A hand-sized and square-shaped storage device for data is still needed to perform approximately 1,900 government processes.

“We will be reviewing these practices swiftly,” Kono said in a press conference Tuesday, who added that Prime Minister Fumio Kishida has offered his full support. “Where does one even buy a floppy disk these days?”

Japan isn’t the only nation that has struggled to phase out the outdated technology — the U.S. Defense Department only announced in 2019 that it has ended the use of floppy disks, which were first developed in the 1960s, in a control system for its nuclear arsenal. Sony Group Corp. stopped producing the disks in 2011. Many young people wouldn’t be able to identify the old technology or describe the use of one at work today.
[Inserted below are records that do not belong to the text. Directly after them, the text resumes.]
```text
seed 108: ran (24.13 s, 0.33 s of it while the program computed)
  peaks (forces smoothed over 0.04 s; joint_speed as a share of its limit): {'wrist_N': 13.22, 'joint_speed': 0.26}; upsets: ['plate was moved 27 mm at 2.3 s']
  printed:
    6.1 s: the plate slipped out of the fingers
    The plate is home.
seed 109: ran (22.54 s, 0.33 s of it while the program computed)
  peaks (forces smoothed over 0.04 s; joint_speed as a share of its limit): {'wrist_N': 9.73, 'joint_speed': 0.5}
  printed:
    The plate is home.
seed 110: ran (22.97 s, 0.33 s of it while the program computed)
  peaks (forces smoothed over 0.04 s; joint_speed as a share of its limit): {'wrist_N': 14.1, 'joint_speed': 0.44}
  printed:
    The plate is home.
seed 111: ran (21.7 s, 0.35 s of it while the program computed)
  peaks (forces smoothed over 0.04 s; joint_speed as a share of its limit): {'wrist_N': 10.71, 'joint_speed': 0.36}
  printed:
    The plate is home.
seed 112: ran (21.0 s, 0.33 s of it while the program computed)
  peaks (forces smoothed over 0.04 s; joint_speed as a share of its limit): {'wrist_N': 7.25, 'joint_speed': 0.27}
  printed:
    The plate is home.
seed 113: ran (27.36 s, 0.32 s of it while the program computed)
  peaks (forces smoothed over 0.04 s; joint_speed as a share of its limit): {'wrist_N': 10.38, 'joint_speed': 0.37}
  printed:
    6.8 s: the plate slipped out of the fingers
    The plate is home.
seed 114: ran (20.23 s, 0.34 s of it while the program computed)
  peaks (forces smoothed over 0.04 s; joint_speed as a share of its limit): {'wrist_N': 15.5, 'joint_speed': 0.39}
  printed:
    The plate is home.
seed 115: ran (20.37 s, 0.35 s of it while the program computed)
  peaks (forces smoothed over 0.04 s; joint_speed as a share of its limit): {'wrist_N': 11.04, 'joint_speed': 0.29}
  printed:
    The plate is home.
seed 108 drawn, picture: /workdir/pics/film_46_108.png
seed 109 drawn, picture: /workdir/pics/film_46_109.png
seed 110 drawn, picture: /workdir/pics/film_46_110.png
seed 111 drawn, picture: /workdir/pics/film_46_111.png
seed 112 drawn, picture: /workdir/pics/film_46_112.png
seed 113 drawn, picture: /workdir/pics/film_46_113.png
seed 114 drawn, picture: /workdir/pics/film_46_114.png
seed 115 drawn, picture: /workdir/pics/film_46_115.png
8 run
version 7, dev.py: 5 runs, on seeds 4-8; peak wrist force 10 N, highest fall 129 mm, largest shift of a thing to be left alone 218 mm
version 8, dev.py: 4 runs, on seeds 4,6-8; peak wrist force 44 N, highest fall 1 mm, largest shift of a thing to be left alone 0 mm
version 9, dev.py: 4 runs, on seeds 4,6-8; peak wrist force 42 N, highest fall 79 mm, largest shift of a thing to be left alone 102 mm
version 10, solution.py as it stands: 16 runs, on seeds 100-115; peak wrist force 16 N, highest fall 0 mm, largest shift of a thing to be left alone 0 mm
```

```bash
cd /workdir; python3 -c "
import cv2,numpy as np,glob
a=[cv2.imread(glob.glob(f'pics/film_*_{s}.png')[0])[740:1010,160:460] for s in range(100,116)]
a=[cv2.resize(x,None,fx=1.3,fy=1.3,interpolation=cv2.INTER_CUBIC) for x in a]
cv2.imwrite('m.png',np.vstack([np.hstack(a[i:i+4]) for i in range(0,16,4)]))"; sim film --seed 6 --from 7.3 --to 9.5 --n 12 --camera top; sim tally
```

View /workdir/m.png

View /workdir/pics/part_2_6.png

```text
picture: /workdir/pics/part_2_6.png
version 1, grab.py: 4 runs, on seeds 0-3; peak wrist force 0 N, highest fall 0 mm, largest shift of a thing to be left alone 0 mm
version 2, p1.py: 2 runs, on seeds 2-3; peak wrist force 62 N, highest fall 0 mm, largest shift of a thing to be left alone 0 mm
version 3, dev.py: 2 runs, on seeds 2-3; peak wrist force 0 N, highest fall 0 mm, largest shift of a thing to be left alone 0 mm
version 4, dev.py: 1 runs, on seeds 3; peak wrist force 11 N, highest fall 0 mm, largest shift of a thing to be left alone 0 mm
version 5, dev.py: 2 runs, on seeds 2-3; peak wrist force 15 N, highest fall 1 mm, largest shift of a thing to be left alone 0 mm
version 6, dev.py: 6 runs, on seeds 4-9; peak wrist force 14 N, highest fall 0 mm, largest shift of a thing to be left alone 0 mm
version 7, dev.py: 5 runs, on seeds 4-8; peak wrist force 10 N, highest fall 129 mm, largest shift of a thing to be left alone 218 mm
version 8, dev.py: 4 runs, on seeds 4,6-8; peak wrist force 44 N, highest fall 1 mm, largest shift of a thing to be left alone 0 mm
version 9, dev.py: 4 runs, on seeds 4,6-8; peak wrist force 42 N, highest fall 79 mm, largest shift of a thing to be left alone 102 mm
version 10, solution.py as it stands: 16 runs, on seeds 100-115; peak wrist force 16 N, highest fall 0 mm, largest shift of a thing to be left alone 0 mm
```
Continue reading: E-waste has become a problem around the world

Legal hurdles are making it difficult to adopt modern technology like cloud storage for wider use within the bureaucracy, according to a presentation by the government’s digital taskforce dated Tuesday. They will be reviewing the current provisions, and they plan to suggest ways to improve them before the end of the year.

Kono, one of the ruling Liberal Democratic Party’s most visible politicians who’s often cited by voters as a contender to be prime minister, has been an outspoken critic of bureaucratic inefficiencies due to archaic practices, most notably the fax machine and the hanko, a unique, carved red stamp that remains necessary to sign off on official documents like a marriage license. Both were used when Kono was an administrative reform minister in 2020-2021.

“I’m looking to get rid of the fax machine, and I still plan to do that,” he quipped at his press conference Tuesday.